The results of this study showed that myocardium histological examination exhibited a significant tissue injury with cytoplasmatic vacuolization, picnotic nucleus, apoptotic and necrotic areas. These results supported the findings of previous studies by Carvalho KA et al. showed that DOX treatment increased myocardial cytoplasmatic vacuoles in rat heart [26].
Stem cell transplantation may be considered as an option to prevent or repair cardiac injuries due to promising data from experimental studies involving several heart failure models [27]. Various undifferentiated stem cell sources have been proposed for regenerative medicine, each having their advantages and disadvantages. Autologous SM is acceptable candidates due to their easy isolation, great proliferative potential, and absence of tumorigenicity [28].
Animal studies have demonstrated that the transplantation of autologous SM ameliorated the mechsanical function and electrical activity of the animal heart after experimentally induced myocardium infarction [29,30]. In many instances, however, transplanting SM to injured heart area is not enough for repair the cardiac lesion, since angiogenesis also plays an important role in myocardial regeneration [31]. Furthermore, other main disadvantage of SM application is an increased risk of arrhythmias [32].
MSCs are advantageous because they can be isolated from a variety of different tissues, including bone marrow, adipose tissue, and cord blood and can differentiate in different cells lineages, including cardiomyocytes, skeletal myoblasts, chondrocytes, and adipose tissue [33].

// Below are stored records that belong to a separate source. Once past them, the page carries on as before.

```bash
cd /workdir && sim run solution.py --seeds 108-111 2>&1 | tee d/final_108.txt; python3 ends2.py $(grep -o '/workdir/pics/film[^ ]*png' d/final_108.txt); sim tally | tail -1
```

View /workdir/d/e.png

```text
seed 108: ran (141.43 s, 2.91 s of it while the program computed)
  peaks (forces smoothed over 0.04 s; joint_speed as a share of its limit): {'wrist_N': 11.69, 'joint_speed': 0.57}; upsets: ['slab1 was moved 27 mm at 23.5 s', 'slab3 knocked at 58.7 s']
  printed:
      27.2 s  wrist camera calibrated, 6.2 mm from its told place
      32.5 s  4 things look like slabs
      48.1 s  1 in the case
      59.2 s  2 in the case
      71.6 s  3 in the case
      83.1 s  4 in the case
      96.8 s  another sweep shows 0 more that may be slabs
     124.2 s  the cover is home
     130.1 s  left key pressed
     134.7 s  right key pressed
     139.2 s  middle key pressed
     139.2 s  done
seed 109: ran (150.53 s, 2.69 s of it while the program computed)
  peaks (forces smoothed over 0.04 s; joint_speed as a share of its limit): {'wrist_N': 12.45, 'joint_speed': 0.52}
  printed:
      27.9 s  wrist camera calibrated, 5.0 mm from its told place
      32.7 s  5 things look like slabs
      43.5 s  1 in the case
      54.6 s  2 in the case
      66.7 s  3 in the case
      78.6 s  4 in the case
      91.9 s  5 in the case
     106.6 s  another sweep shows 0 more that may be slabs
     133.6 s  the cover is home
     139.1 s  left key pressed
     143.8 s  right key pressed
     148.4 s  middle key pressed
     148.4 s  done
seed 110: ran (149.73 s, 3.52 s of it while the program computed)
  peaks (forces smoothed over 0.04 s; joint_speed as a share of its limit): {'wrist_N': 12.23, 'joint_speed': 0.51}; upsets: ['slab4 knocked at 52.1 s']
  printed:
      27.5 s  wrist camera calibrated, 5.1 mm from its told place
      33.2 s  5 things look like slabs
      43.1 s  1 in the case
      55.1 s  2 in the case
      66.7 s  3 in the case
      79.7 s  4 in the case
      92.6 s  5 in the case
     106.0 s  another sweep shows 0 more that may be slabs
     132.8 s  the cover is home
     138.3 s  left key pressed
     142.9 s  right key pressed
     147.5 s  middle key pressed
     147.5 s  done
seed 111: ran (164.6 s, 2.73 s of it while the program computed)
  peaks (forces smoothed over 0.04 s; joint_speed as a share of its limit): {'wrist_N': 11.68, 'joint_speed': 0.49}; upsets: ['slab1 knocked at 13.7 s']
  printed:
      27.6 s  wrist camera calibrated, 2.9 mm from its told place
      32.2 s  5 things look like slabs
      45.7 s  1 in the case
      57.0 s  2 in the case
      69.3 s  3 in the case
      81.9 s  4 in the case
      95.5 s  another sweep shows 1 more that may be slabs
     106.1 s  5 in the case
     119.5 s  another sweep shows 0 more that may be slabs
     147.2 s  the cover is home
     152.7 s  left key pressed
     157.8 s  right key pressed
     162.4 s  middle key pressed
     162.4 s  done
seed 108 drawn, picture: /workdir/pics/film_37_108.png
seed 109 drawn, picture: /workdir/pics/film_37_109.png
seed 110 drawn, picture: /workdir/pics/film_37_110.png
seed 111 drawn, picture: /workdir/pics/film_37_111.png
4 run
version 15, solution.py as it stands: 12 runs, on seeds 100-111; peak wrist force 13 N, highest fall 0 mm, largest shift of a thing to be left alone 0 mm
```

However, MSCs cocultured with neonatal cardiomyocytes displayed limited cardiomyogenic plasticity and no significant cardiomyocyte differentiation after transplantation, in a mouse model of myocardial infarction [19]. Thus, MSCs potential clinical benefits for myocardial repair shows to be quite limited when used as unique cell source for cell-based therapy. One of the most interesting MSCs therapy aspects concerns about their angiogenic potential. MSCs transplantation can also contribute to therapeutic revascularization, increasing the blood supply [34]. Although MSCs support this therapeutic process, the relevance of their differentiation into endothelial lineages is still questioned [35].
In this way, the coculture of SM and MSCs seems to be a feasible alternative to restores cardiac function through the replacement of damaged cells by healthy ones and the increase of myocardial revascularization and blood supply [20]. In addition, other advantage of the coculture model is diminish the operational costs of the cultures and expansion [36].
In conclusion, the efficacy and safety of the transplantation of coculture into a rat model doxorubicin-induced cardiotoxicity was demonstrated. The beneficial effects of coculture may be mediated at least in part by their differentiation into muscle and vascular cells, attributed to the abundance of various growth factors such as antiapoptotic and vascular. However, new researches and further investigations are also require to promote a better understanding about cells coculture treatment protocols and regenerative medicine.
We thank The Pelé Pequeno Principe Institute for flow cytometric analysis.